We're finally leaving when we hear a voice behind us, Shayden finishes putting our shopping bags into the trunk of his car.

"Shay!"

We turn around as Taylor jogs over to us, Shayden's eyebrows furrow.

"Hey, man. You good?

"You were asking about Cameron last week so I did some digging."

I tense up at the name, the resurfacing memories of that night hitting me like a hurricane. The anxiety, dread, fear.

As much as I didn't want it to be true, I knew what Taylor was going to say next. I fucking knew it.

"He's been in prison for the past three years apparently." Taylor looks solemn, like he can't believe the words he's saying.

"Oh?" Shayden cocks an eyebrow, seeming just as surprised as Taylor was.

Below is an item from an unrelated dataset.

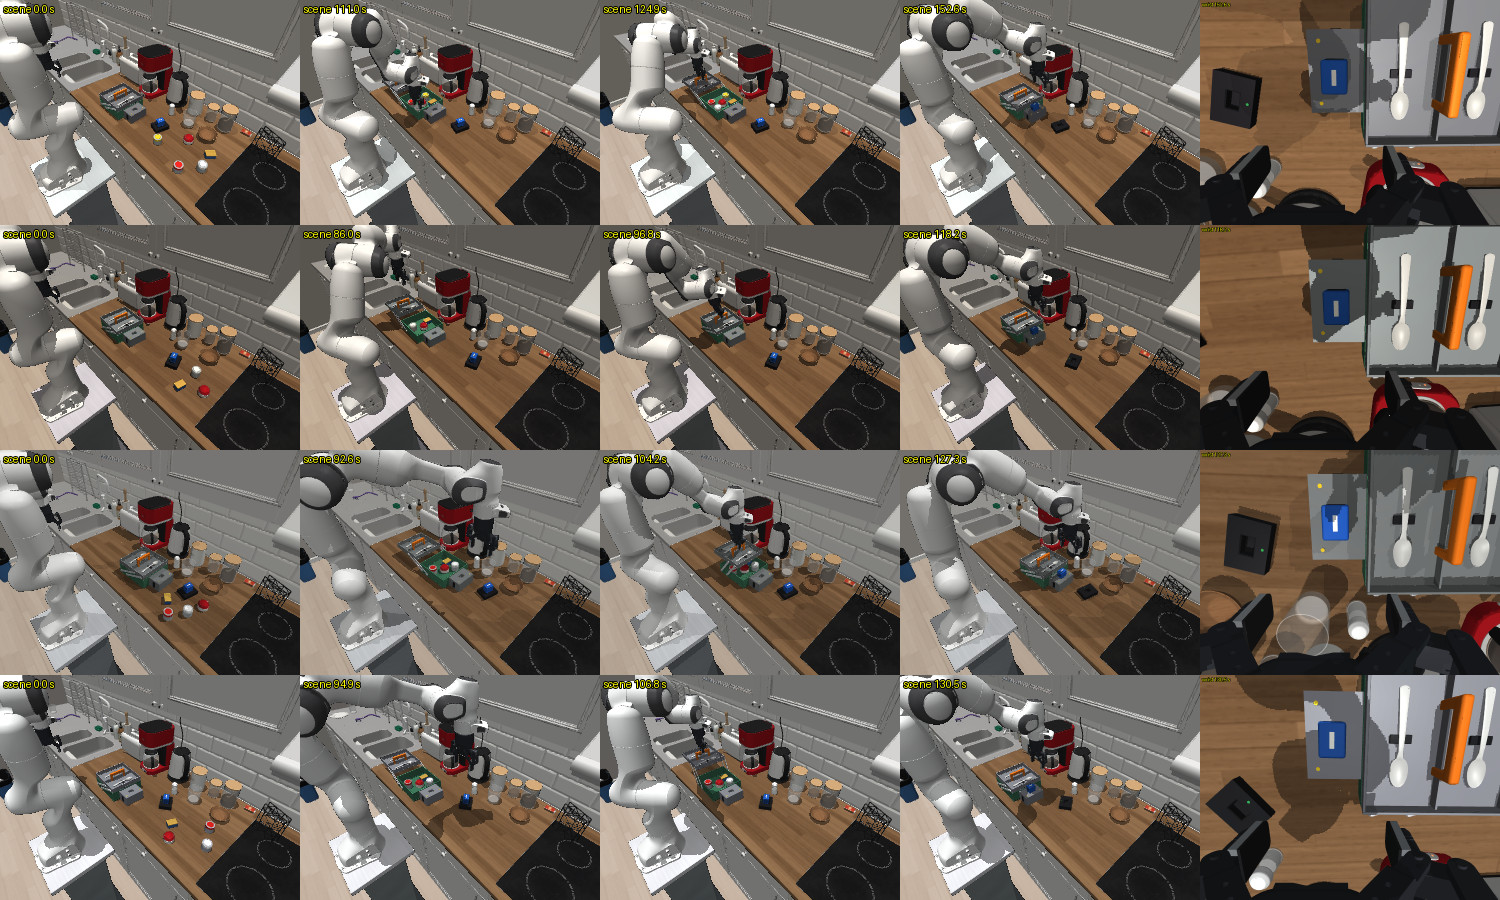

"Yeah, Libbie was told he had sex with someone and they cried rape. Apparently anyways." The way Taylor says it tells me straight away that he doesn't believe a word of it. "I just remembered so I thought I should let you know. See you both later."

Taylor walks off, leaving both Shay and me alone.

He's looking at me. I can feel it with every sense in my body. No matter how much comfort his black eyes bring me, I can't find it within myself to look at him. I can't. I can't face it.

Cameron was our best friend. He was everything to us. Shayden and him were basically brothers, which made the ordeal so difficult to deal with. I couldn't keep quiet, that was never even considered. Because what if I wasn't the first? Or what if I didn't speak out and he did it again? I couldn't do that, I couldn't hold that much responsibility.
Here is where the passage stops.